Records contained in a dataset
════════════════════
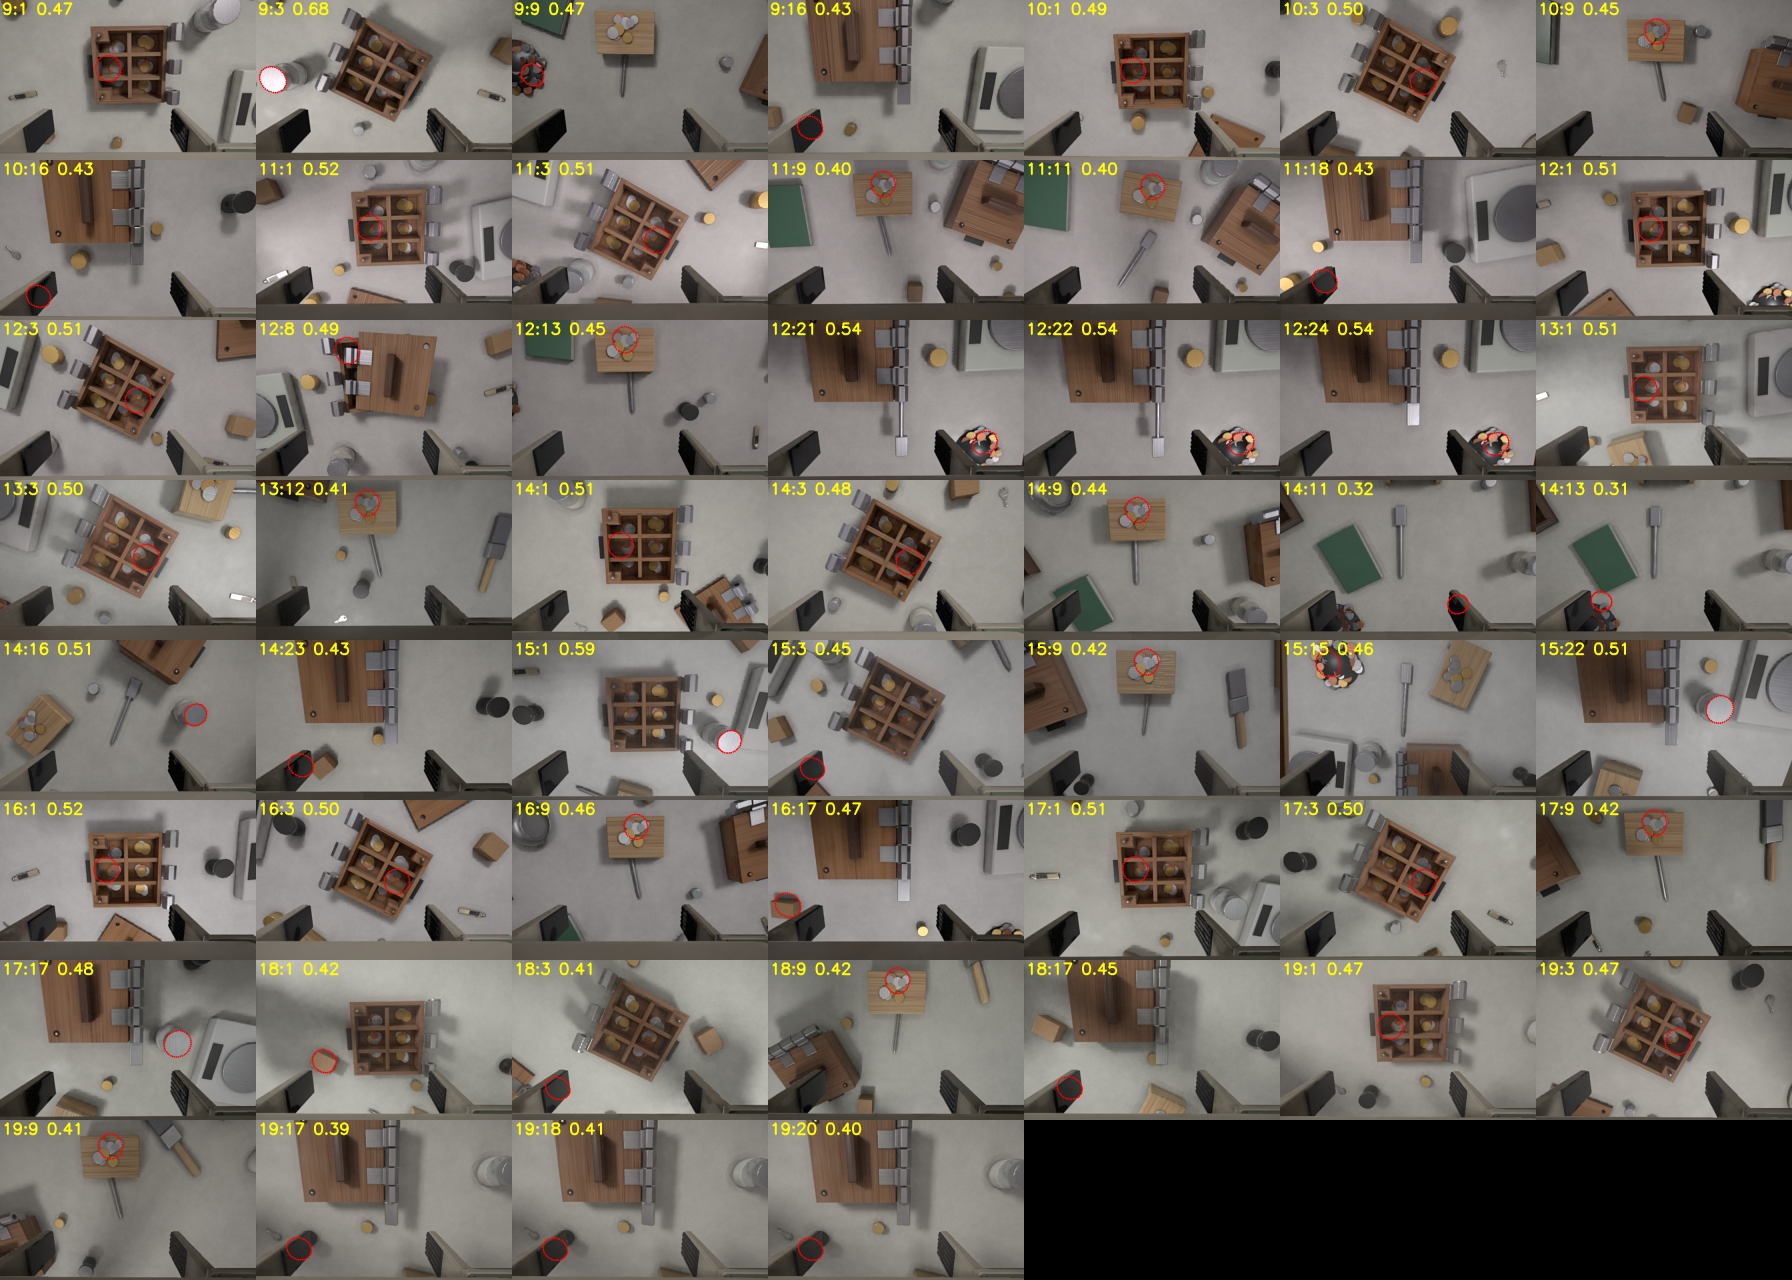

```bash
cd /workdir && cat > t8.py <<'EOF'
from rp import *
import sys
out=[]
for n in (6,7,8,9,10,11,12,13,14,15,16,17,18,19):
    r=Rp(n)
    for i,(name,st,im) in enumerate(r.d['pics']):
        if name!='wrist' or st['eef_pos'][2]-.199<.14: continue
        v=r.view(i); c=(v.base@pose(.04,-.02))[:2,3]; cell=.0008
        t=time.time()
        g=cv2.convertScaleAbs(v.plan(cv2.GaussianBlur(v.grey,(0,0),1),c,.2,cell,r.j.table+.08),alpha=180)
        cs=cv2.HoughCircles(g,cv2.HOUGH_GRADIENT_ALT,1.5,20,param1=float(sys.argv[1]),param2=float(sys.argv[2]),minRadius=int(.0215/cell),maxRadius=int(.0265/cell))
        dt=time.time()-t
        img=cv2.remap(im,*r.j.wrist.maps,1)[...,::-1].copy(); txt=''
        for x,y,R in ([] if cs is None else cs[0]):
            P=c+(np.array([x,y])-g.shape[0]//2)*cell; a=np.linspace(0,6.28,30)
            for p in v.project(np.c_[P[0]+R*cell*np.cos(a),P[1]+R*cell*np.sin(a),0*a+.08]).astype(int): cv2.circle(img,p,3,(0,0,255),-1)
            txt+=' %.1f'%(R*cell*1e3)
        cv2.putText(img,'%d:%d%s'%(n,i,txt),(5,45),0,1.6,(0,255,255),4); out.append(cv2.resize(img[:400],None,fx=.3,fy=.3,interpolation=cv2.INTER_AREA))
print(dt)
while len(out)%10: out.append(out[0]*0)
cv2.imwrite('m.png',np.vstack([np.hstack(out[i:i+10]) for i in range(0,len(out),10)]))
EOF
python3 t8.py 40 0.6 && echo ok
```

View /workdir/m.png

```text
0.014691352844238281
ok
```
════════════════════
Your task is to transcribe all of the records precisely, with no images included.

```bash
cd /workdir && cat > t8.py <<'EOF'
from rp import *
import sys
out=[]
for n in (6,7,8,9,10,11,12,13,14,15,16,17,18,19):
    r=Rp(n)
    for i,(name,st,im) in enumerate(r.d['pics']):
        if name!='wrist' or st['eef_pos'][2]-.199<.14: continue
        v=r.view(i); c=(v.base@pose(.04,-.02))[:2,3]; cell=.0008
        t=time.time()
        g=cv2.convertScaleAbs(v.plan(cv2.GaussianBlur(v.grey,(0,0),1),c,.2,cell,r.j.table+.08),alpha=180)
        cs=cv2.HoughCircles(g,cv2.HOUGH_GRADIENT_ALT,1.5,20,param1=float(sys.argv[1]),param2=float(sys.argv[2]),minRadius=int(.0215/cell),maxRadius=int(.0265/cell))
        dt=time.time()-t
        img=cv2.remap(im,*r.j.wrist.maps,1)[...,::-1].copy(); txt=''
        for x,y,R in ([] if cs is None else cs[0]):
            P=c+(np.array([x,y])-g.shape[0]//2)*cell; a=np.linspace(0,6.28,30)
            for p in v.project(np.c_[P[0]+R*cell*np.cos(a),P[1]+R*cell*np.sin(a),0*a+.08]).astype(int): cv2.circle(img,p,3,(0,0,255),-1)
            txt+=' %.1f'%(R*cell*1e3)
        cv2.putText(img,'%d:%d%s'%(n,i,txt),(5,45),0,1.6,(0,255,255),4); out.append(cv2.resize(img[:400],None,fx=.3,fy=.3,interpolation=cv2.INTER_AREA))
print(dt)
while len(out)%10: out.append(out[0]*0)
cv2.imwrite('m.png',np.vstack([np.hstack(out[i:i+10]) for i in range(0,len(out),10)]))
EOF
python3 t8.py 40 0.6 && echo ok
```

View /workdir/m.png

```text
0.014691352844238281
ok
```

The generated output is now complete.